IN THE HIGH COURT OF KENYA

AT ELDORET

CRIMINAL CASE NO. 55 OF 2016

REPUBLIC...................................................................................PROSECUTOR

VERSUS

MUSA YEGO KIBET....................................................................1ST ACCUSED

GIDEON KIPRUTO KISANG....................................................2NDACCUSED

NICHOLAS CHEBOI CHEMLELA..........................................3RDACCUSED

RULING

[1] This is a matter in which the accused persons were arraigned in court on 3 August 2016 for murder contrary to Section 203 as read with Section 204 of the Penal Code, Chapter 63 of the Laws of Kenya. They denied the charge and so far, four Prosecution Witnesses have testified. In the course of time, the 3rd accused was released on bond. Thus, on 30 January 2020 when the 2nd accused renewed his bail application, an order was made that a fresh pre-bail report be filed, fear having been expressed by Ms. Mokua for the State that the 1st and 2nd accused persons were a flight risk; and that they would likely interfere with the Prosecution witnesses. So far, no such report has been filed and it is manifest that the challenges posed by the ongoing Corona Virus pandemic have much to blame for this state of affairs.

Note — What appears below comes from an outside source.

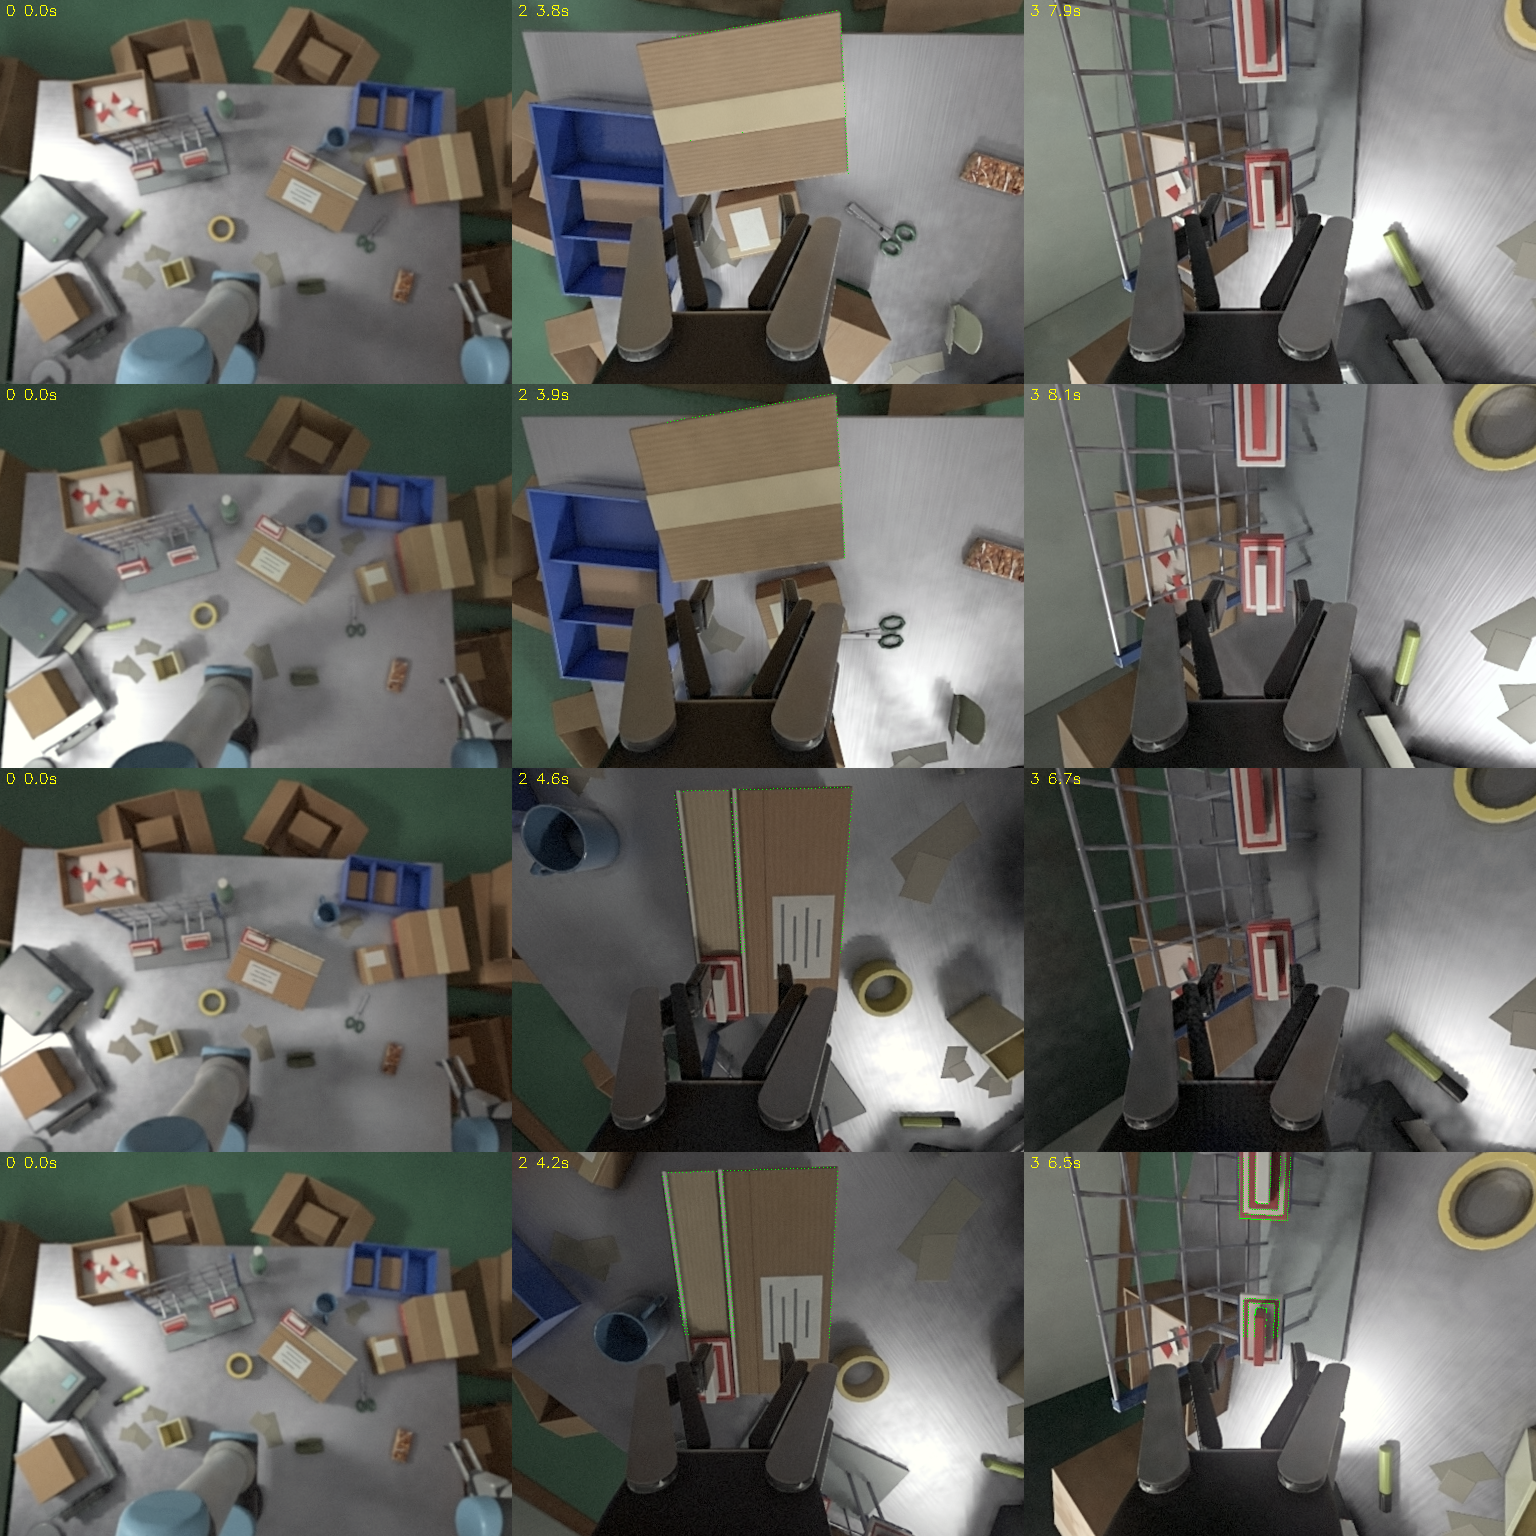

[2] Be that as it may, Mr. Tororei, learned counsel for the 2nd accused, urged the Court to nevertheless proceed and make a determination on the matter. He submitted that bond is a right and that the burden is on the Prosecution to demonstrate the existence of compelling reasons to warrant the denial of bond. He pointed out that the accused persons enjoy the presumption of innocence until their guilt is proved; and therefore are entitled to freedom pending the conclusion of their trial. Mr. Tororei further submitted that even where it is justifiably feared that the accused persons may interfere with witnesses, there are less restrictive options available to the State, such as placement of the witnesses on Witness Protection Programme. He accordingly urged for the immediate release of the 1st and 2nd accused on such terms as the Court may deem reasonable. He premised his arguments on the following authorities:

[a] Sudi Oscar Kipchumba vs. Republic [2020] eKLR (whose facts were somewhat different as it concerned pre-charge detention)

[b] Republic vs. Danson Mgunya & Another [2010] eKLR; and,

[c] Republic vs. Kassim Kibwana Mohamed [2008] eKLR.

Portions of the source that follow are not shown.